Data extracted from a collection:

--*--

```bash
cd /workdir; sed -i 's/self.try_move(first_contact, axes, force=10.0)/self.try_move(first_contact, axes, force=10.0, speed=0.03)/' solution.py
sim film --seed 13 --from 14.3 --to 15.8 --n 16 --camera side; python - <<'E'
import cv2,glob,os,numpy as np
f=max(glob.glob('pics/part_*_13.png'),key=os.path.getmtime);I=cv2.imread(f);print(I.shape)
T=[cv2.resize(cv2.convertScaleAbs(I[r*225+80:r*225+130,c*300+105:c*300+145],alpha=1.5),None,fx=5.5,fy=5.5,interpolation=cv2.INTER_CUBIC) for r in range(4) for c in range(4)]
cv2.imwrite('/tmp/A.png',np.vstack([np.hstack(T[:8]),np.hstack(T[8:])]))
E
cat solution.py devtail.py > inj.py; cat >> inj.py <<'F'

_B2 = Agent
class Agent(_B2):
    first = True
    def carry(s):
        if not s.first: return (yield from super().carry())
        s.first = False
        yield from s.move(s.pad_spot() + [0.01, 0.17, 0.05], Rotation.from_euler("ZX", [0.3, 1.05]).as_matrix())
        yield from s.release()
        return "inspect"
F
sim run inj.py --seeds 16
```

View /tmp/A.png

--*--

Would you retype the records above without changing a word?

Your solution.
```bash
cd /workdir; sed -i 's/self.try_move(first_contact, axes, force=10.0)/self.try_move(first_contact, axes, force=10.0, speed=0.03)/' solution.py
sim film --seed 13 --from 14.3 --to 15.8 --n 16 --camera side; python - <<'E'
import cv2,glob,os,numpy as np
f=max(glob.glob('pics/part_*_13.png'),key=os.path.getmtime);I=cv2.imread(f);print(I.shape)
T=[cv2.resize(cv2.convertScaleAbs(I[r*225+80:r*225+130,c*300+105:c*300+145],alpha=1.5),None,fx=5.5,fy=5.5,interpolation=cv2.INTER_CUBIC) for r in range(4) for c in range(4)]
cv2.imwrite('/tmp/A.png',np.vstack([np.hstack(T[:8]),np.hstack(T[8:])]))
E
cat solution.py devtail.py > inj.py; cat >> inj.py <<'F'

_B2 = Agent
class Agent(_B2):
    first = True
    def carry(s):
        if not s.first: return (yield from super().carry())
        s.first = False
        yield from s.move(s.pad_spot() + [0.01, 0.17, 0.05], Rotation.from_euler("ZX", [0.3, 1.05]).as_matrix())
        yield from s.release()
        return "inspect"
F
sim run inj.py --seeds 16
```

View /tmp/A.png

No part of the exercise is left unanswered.